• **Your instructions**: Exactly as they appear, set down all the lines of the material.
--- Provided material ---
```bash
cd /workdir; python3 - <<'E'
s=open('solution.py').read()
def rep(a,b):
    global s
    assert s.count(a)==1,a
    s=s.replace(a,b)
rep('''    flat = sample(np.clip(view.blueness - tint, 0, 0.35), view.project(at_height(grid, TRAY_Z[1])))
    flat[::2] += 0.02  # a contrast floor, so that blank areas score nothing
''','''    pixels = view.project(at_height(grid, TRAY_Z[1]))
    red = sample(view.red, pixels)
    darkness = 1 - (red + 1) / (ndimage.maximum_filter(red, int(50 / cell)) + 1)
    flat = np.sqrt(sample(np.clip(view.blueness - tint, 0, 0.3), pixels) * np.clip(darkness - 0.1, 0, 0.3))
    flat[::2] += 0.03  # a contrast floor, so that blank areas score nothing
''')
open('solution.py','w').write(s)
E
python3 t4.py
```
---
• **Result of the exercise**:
```bash
cd /workdir; python3 - <<'E'
s=open('solution.py').read()
def rep(a,b):
    global s
    assert s.count(a)==1,a
    s=s.replace(a,b)
rep('''    flat = sample(np.clip(view.blueness - tint, 0, 0.35), view.project(at_height(grid, TRAY_Z[1])))
    flat[::2] += 0.02  # a contrast floor, so that blank areas score nothing
''','''    pixels = view.project(at_height(grid, TRAY_Z[1]))
    red = sample(view.red, pixels)
    darkness = 1 - (red + 1) / (ndimage.maximum_filter(red, int(50 / cell)) + 1)
    flat = np.sqrt(sample(np.clip(view.blueness - tint, 0, 0.3), pixels) * np.clip(darkness - 0.1, 0, 0.3))
    flat[::2] += 0.03  # a contrast floor, so that blank areas score nothing
''')
open('solution.py','w').write(s)
E
python3 t4.py
```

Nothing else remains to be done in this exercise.